To assume that someone who signs fluently in ASL should also read and write English fluently is like assuming that someone fluent in Japanese should automatically be able to read and write Russian. The two systems are distinct.


English Is Often a Second Language—One That Wasn’t Fully Accessible

Many Deaf individuals grow up in environments where spoken language is prioritized over sign language. Often, they are the only Deaf person in a hearing family, and access to ASL is delayed—or never given. This leads to what we call language deprivation, a form of neglect with long-term neurological and psychological consequences.


As a result, many Deaf individuals acquire English in fragmented or inconsistent ways, often through secondhand or remedial instruction. Their ability to read and write English may be uneven—not because they are incapable, but because their first language needs were never met during the critical period of language development.


Expecting written English to serve as the primary mode of communication is not only ineffective—it retraumatizes individuals who were already marginalized by systems that failed to meet their language needs.


Writing Removes the Emotion and Nuance that ASL Naturally Provides

ASL is a deeply expressive language. It allows for nuance, humor, emotion, and cultural depth that cannot be translated one-to-one into written English. Facial expressions are grammatical. Body posture carries meaning. Spatial placement adds layers of context that writing simply can’t capture.


When Deaf individuals are forced to rely solely on written communication, especially in complex or emotional situations—like therapy, medical care, or legal proceedings—they are often left feeling misunderstood, dismissed, or unseen.


Can you imagine processing your trauma, grief, or medical concerns with someone who only responds in writing, in a language that doesn’t feel fully your own?


Written English = Access Denied


When an institution says “We provided written materials” and assumes that is sufficient, what they are really saying is: “We expect you to come to us. We will not come to you.”


This approach denies the Deaf community the dignity of full participation in society. It places the burden on the Deaf person to struggle through a language that was imposed upon them, often at the expense of their own.

Access is not about checking a box. It is about meeting people where they are, in the language they live in—not just the one dominant society prioritizes.


Legal, Ethical, and Professional Responsibilities


Under the Americans with Disabilities Act (ADA), entities are required to provide effective communication. This includes interpreters, ASL videos, and translated materials—not just written handouts or verbal explanations.


In the fields of education, medicine, and mental health, providers are ethically obligated to communicate in a way that respects the person’s language and cultural identity. Relying on written English alone not only undermines comprehension, but it also erodes trust.


Providing an ASL interpreter, ASL-accessible content, and culturally competent services is not a favor—it’s a right.


What Equity Looks Like


True access for Deaf ASL users means:

ASL interpreters in all important conversations—medical, educational, legal, therapeutic. ASL videos and visual content, not just PDFs or flyers. Culturally Deaf providers and Deaf-aware professionals. Respecting ASL as the primary language of communication, not an optional “accommodation.”

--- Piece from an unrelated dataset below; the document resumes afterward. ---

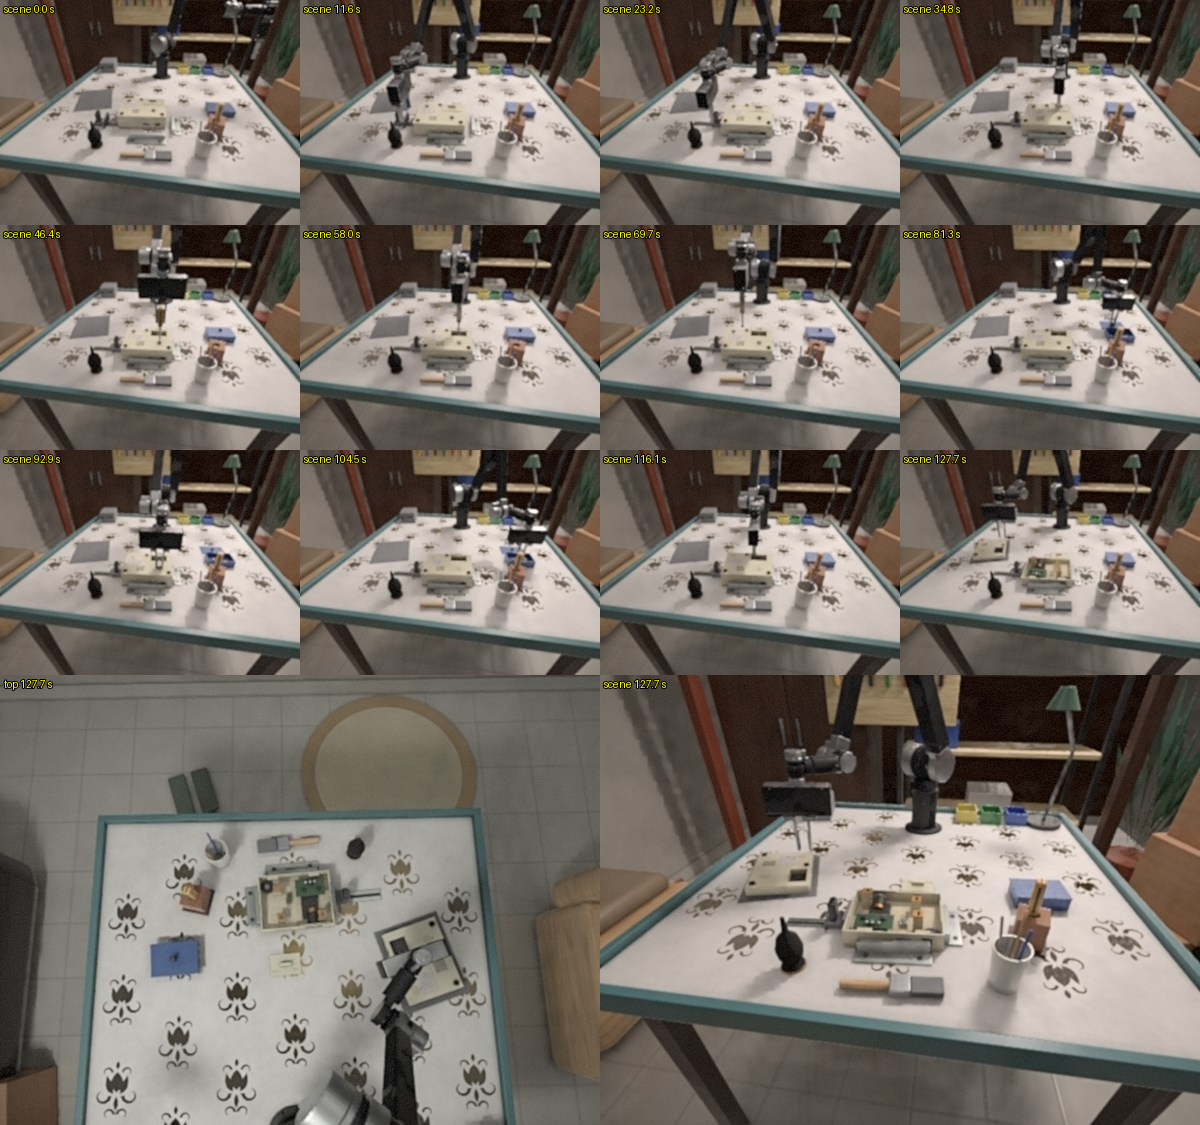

It also means acknowledging that the problem is not Deaf people’s ability to understand English—it’s society’s unwillingness to provide meaningful access in ASL.


Closing Thoughts


If you believe in inclusion, then inclusion must start with language. We cannot continue to assume that written English is “good enough” for Deaf people. It’s not. It’s never been. And it’s time we stop pretending that access in someone else’s language is access at all.


Deaf individuals who use ASL deserve more than scribbled notes or translated captions. They deserve services, education, and human connection in the language that speaks to their soul.


Let’s stop asking Deaf people to do all the work. Let’s start building a world that speaks their language—literally.